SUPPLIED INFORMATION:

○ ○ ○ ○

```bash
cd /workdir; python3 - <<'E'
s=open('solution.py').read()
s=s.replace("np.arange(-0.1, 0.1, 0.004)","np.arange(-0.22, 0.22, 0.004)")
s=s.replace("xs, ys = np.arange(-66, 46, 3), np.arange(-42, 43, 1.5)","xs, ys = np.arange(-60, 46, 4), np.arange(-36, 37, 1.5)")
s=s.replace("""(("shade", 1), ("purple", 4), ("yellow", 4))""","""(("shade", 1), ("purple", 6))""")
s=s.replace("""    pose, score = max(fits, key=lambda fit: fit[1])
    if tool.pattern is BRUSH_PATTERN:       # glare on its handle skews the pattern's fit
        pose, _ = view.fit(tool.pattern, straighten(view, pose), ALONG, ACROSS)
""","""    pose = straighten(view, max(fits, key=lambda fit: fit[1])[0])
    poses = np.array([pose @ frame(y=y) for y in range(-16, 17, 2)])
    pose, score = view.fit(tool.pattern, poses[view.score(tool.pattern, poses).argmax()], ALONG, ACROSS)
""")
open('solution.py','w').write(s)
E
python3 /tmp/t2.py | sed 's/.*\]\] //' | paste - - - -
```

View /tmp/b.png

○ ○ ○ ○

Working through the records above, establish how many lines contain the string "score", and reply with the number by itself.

2